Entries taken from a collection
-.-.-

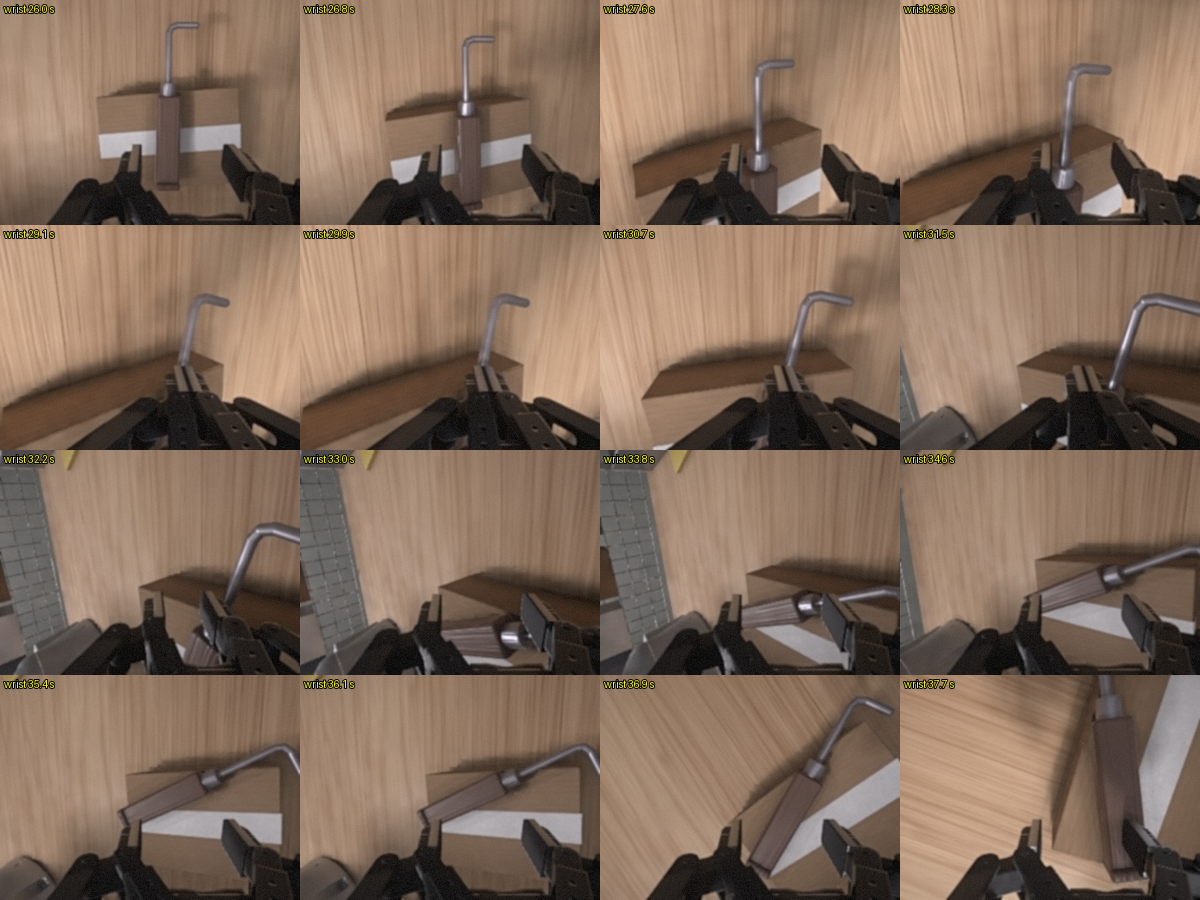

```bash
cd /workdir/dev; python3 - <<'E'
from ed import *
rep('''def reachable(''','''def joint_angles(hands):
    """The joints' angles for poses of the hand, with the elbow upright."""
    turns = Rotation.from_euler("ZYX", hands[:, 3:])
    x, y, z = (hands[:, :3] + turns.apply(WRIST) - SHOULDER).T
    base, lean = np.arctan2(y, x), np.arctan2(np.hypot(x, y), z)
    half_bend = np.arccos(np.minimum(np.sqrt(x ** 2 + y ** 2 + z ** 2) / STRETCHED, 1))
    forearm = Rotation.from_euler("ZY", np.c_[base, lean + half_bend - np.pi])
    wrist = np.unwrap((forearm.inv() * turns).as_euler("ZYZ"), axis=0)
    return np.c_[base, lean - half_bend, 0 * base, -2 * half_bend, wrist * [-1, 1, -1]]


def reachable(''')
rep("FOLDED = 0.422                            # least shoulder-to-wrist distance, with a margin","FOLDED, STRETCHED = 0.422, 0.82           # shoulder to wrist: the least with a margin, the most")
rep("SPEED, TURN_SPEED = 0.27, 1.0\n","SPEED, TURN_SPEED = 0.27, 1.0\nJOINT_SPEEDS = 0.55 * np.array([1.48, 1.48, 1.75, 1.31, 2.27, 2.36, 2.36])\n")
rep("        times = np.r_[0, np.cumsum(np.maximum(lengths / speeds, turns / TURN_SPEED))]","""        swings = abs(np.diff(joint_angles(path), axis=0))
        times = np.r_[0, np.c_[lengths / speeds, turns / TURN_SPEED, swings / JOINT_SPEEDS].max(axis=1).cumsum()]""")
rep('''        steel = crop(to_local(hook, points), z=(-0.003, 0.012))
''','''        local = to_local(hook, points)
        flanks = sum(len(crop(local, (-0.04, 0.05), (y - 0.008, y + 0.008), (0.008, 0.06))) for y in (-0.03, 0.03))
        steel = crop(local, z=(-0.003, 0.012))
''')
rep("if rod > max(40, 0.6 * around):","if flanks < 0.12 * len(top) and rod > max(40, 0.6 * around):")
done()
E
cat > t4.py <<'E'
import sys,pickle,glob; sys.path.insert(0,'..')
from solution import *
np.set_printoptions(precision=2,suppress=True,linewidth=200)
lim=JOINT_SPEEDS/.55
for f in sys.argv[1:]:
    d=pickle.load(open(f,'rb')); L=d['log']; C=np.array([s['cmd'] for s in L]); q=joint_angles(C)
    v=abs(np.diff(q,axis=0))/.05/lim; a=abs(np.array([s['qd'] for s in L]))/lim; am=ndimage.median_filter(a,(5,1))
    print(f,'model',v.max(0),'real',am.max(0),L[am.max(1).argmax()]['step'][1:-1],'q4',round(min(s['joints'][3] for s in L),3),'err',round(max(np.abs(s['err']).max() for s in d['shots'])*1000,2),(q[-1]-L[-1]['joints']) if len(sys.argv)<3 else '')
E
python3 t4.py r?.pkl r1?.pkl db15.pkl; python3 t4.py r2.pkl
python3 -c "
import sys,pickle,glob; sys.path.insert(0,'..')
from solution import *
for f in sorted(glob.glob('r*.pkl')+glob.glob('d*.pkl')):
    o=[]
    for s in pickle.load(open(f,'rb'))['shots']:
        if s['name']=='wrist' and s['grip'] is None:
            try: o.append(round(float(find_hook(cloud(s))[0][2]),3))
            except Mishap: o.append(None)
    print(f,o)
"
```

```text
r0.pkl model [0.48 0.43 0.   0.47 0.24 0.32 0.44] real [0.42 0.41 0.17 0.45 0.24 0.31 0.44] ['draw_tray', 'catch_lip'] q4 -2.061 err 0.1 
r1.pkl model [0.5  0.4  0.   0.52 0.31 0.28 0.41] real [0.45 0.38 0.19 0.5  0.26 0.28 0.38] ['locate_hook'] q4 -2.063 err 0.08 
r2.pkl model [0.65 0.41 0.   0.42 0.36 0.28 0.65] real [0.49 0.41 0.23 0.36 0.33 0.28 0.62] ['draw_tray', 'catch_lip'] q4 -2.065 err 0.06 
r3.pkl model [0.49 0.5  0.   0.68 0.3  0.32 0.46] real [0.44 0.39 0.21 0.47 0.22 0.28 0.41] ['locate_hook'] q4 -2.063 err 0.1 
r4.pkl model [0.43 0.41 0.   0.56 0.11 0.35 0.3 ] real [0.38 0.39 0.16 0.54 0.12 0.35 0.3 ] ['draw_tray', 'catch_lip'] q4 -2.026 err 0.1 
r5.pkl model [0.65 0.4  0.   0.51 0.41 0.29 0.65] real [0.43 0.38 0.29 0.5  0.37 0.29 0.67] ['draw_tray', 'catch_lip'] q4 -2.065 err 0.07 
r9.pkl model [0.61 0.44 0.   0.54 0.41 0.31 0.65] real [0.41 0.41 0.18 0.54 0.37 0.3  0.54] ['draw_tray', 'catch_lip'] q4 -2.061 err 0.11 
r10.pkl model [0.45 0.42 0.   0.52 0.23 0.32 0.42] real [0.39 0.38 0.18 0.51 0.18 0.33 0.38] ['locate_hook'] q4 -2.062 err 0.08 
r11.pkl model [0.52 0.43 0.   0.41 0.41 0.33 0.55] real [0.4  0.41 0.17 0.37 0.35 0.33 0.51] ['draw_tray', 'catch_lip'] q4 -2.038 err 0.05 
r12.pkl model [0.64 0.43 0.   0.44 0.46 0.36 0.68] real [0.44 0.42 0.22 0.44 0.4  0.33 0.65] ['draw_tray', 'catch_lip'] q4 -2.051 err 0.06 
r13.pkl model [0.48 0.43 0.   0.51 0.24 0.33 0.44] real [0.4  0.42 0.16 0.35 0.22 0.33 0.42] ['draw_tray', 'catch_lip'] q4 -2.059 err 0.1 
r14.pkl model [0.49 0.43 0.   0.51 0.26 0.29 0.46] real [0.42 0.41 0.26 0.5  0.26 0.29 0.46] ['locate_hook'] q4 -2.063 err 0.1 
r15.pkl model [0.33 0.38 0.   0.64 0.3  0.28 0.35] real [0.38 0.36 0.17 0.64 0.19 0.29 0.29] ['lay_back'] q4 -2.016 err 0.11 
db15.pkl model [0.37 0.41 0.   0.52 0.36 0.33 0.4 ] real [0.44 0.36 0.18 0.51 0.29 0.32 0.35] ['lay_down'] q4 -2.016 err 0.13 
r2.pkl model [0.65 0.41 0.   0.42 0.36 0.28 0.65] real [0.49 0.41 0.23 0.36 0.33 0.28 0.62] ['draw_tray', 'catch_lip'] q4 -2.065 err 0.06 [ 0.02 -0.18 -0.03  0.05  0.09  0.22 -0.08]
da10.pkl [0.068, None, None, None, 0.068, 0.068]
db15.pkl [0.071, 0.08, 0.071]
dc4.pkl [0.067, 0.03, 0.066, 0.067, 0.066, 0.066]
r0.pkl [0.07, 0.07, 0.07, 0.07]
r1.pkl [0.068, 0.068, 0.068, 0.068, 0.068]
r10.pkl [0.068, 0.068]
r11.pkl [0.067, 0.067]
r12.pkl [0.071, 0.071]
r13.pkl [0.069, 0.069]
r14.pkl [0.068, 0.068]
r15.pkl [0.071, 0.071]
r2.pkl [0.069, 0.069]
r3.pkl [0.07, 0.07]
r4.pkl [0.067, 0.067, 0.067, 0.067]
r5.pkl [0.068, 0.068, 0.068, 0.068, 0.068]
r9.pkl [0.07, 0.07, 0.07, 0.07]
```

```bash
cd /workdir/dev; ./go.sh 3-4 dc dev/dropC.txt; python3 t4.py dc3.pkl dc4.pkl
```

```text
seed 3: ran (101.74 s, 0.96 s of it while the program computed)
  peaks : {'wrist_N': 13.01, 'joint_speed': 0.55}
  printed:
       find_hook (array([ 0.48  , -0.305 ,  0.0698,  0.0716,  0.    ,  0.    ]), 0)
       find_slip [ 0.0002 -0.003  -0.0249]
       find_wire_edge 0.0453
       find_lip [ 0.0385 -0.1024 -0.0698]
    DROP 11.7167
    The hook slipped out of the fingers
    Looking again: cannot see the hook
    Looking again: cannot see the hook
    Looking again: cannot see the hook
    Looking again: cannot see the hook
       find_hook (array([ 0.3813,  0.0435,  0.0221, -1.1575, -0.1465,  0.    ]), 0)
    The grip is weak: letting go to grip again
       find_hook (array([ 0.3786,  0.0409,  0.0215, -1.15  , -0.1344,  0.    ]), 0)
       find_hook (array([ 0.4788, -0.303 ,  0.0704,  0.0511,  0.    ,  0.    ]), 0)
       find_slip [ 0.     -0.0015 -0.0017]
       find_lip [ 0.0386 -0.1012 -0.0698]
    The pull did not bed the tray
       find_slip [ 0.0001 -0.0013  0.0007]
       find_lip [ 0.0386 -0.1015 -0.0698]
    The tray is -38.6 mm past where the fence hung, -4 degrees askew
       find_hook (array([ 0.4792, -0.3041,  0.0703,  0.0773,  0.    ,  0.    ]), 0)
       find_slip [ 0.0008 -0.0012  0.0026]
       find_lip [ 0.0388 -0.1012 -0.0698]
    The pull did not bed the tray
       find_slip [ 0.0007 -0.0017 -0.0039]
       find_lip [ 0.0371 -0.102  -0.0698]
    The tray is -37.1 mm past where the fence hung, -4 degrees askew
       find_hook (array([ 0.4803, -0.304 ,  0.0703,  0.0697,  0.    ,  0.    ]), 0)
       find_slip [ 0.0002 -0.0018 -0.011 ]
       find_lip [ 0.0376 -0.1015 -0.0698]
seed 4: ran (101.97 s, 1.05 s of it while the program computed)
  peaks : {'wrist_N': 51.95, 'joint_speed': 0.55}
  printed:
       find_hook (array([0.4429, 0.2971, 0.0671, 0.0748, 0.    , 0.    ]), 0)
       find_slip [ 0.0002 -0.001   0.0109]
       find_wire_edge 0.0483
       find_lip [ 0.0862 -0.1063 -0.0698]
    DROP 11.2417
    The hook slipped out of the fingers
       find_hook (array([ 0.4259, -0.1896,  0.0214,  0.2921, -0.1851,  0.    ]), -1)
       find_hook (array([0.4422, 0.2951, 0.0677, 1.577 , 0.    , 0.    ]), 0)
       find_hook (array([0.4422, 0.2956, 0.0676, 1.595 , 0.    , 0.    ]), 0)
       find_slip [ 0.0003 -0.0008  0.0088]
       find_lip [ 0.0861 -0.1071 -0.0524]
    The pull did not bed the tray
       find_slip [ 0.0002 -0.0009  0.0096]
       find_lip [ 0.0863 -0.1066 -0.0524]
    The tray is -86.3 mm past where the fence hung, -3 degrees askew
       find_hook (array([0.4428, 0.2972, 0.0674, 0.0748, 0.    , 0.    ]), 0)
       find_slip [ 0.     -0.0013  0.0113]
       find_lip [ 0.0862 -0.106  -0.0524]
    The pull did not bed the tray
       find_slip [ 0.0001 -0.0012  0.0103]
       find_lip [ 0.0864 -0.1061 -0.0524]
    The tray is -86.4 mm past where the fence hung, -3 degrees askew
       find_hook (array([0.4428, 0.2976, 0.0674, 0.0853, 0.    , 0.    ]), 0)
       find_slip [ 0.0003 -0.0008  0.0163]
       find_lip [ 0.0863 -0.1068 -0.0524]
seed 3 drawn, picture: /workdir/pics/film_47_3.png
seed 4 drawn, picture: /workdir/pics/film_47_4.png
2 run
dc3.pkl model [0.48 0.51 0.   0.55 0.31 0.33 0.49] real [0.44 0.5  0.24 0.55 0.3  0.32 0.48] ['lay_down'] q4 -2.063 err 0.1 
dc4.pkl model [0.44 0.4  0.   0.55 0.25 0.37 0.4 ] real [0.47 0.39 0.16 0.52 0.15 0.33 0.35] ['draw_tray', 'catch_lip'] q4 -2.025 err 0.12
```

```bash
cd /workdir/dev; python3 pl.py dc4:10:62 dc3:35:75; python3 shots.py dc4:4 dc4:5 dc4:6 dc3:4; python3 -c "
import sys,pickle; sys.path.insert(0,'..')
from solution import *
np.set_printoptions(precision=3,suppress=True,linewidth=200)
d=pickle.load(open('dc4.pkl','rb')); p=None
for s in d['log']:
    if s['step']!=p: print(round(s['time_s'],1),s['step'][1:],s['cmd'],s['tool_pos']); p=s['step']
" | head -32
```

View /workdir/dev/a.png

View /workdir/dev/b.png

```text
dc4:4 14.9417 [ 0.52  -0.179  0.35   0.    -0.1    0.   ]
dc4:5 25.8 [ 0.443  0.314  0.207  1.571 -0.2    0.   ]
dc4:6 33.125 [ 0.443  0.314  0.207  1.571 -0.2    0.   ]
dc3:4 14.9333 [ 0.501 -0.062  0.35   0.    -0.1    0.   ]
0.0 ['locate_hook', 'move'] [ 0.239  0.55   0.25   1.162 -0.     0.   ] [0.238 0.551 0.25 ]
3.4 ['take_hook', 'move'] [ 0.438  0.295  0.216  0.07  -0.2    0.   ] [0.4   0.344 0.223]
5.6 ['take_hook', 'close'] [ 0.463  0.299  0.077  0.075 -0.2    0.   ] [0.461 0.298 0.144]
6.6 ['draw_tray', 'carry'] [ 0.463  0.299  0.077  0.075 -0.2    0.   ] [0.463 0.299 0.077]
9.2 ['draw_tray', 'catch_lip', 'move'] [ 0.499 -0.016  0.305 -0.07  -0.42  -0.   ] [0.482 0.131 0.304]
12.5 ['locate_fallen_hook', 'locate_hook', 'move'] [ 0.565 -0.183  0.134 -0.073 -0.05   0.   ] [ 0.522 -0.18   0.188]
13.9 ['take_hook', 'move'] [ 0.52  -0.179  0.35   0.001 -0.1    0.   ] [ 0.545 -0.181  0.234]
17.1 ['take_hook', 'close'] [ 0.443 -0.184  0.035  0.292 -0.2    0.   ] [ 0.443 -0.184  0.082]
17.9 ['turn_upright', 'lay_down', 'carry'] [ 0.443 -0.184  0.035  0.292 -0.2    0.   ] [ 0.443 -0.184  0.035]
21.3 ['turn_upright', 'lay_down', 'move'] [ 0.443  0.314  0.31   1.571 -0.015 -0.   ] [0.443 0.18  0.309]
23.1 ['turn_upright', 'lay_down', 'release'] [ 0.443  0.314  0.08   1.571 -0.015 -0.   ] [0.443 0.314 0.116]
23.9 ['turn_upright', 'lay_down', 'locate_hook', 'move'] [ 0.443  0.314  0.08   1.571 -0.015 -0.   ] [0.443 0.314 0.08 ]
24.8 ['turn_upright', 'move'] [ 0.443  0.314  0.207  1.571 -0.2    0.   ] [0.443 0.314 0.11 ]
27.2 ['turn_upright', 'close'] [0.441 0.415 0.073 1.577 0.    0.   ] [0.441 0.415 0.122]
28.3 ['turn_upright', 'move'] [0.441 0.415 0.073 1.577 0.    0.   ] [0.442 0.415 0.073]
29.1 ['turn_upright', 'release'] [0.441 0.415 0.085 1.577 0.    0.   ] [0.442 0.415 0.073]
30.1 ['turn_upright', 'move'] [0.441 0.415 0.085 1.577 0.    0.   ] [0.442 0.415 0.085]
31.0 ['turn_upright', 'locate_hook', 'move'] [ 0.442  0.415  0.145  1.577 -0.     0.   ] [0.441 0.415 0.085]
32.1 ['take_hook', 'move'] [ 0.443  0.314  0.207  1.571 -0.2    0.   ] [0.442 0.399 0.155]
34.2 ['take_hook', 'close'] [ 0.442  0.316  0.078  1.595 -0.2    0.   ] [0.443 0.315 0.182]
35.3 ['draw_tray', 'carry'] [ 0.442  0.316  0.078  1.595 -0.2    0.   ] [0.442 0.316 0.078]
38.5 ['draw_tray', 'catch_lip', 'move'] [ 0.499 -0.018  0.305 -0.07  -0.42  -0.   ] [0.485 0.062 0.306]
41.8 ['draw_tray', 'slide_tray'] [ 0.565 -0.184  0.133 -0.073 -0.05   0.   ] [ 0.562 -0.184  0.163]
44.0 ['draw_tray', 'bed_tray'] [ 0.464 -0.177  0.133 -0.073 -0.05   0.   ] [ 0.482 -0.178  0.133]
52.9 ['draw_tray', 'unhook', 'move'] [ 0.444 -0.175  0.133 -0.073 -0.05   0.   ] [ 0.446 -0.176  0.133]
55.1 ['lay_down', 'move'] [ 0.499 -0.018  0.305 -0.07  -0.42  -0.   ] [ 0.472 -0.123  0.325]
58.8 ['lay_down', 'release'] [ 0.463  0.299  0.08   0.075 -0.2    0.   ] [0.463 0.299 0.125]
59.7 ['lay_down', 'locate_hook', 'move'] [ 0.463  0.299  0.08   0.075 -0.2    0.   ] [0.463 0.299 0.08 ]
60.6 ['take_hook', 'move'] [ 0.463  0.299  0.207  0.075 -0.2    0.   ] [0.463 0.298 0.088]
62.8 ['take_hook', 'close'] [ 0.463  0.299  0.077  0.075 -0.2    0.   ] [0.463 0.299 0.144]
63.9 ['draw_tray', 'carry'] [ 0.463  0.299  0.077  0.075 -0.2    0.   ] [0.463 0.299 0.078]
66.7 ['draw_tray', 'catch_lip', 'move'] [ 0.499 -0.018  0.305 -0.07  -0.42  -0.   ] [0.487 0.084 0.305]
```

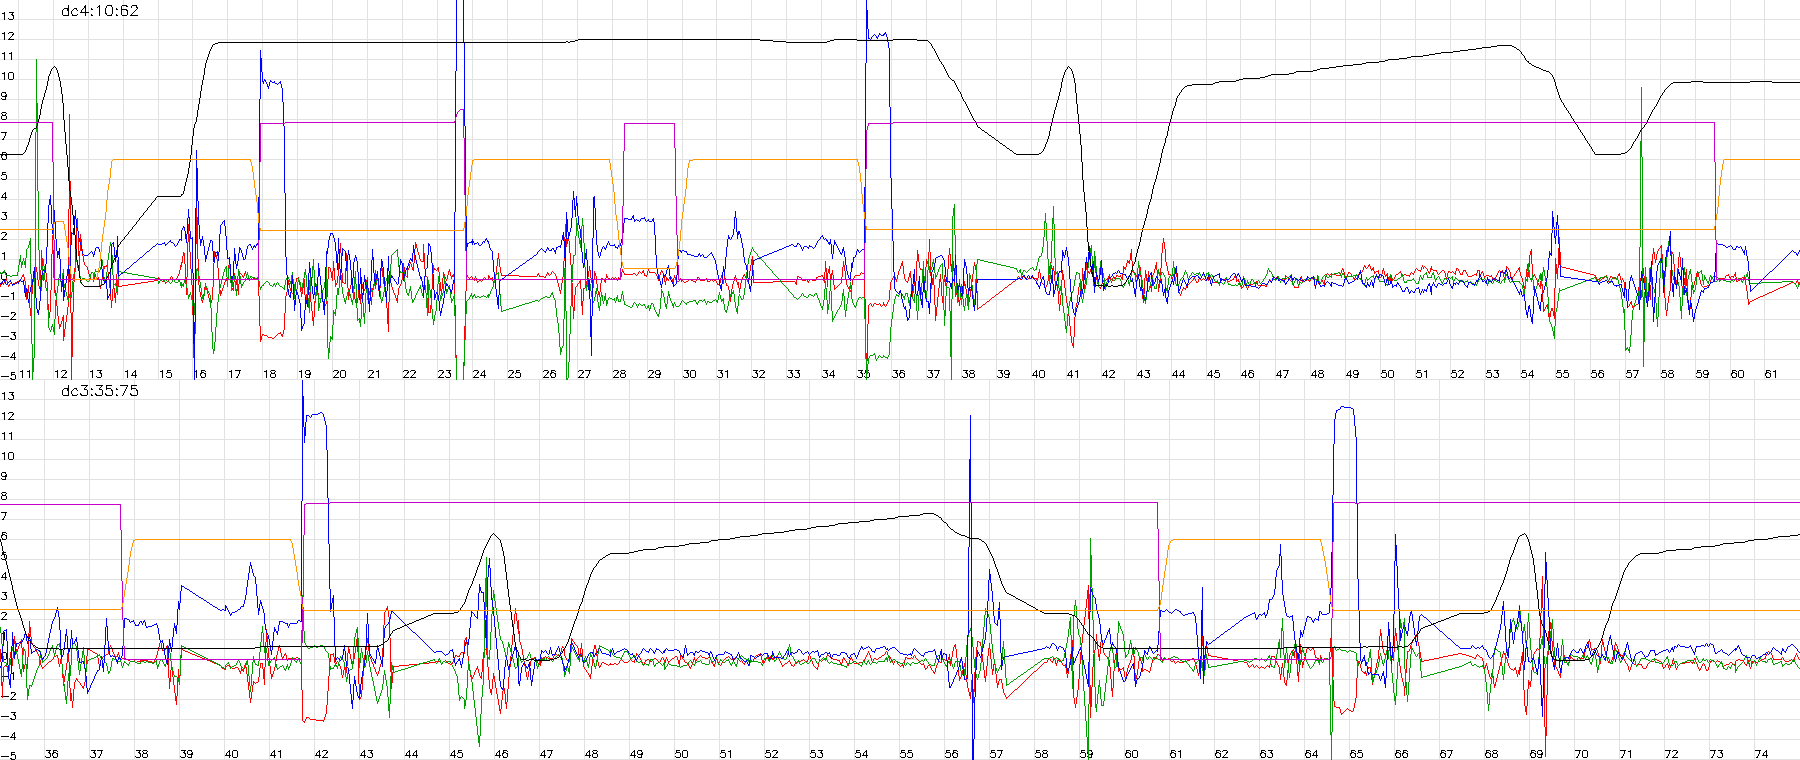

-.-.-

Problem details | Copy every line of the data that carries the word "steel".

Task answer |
rep('''        steel = crop(to_local(hook, points), z=(-0.003, 0.012))
        steel = crop(local, z=(-0.003, 0.012))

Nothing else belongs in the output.